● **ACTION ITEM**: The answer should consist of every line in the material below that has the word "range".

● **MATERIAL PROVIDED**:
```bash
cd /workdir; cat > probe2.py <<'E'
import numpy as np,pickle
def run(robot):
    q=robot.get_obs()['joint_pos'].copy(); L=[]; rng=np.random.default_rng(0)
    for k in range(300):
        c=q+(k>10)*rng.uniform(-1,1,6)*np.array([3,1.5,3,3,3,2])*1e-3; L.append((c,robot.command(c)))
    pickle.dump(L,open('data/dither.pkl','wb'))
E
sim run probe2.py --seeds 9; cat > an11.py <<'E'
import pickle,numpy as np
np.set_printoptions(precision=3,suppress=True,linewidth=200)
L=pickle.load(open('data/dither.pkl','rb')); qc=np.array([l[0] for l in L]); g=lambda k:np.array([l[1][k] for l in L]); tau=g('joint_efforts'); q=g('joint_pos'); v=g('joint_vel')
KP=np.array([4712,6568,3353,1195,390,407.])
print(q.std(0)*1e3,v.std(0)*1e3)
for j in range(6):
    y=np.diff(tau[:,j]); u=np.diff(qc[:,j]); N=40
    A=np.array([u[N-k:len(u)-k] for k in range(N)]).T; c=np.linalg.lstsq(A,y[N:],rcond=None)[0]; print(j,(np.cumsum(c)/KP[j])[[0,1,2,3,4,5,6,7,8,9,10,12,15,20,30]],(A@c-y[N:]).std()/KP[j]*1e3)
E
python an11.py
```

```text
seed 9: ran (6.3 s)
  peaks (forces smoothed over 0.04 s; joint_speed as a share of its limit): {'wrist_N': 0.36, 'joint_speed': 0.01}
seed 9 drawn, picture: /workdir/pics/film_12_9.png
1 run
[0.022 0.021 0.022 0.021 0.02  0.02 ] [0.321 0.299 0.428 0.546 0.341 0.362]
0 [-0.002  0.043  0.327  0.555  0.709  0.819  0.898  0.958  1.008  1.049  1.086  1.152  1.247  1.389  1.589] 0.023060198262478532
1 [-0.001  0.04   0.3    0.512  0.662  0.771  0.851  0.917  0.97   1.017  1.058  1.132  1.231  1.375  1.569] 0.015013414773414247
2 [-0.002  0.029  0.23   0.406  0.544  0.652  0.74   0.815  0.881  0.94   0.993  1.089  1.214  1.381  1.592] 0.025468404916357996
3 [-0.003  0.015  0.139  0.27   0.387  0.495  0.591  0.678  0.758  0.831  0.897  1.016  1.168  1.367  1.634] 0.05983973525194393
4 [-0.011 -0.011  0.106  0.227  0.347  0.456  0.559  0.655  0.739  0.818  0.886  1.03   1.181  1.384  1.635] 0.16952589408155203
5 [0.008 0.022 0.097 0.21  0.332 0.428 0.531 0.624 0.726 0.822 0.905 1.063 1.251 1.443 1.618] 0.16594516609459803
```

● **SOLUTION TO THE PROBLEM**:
    for k in range(300):
for j in range(6):
    A=np.array([u[N-k:len(u)-k] for k in range(N)]).T; c=np.linalg.lstsq(A,y[N:],rcond=None)[0]; print(j,(np.cumsum(c)/KP[j])[[0,1,2,3,4,5,6,7,8,9,10,12,15,20,30]],(A@c-y[N:]).std()/KP[j]*1e3)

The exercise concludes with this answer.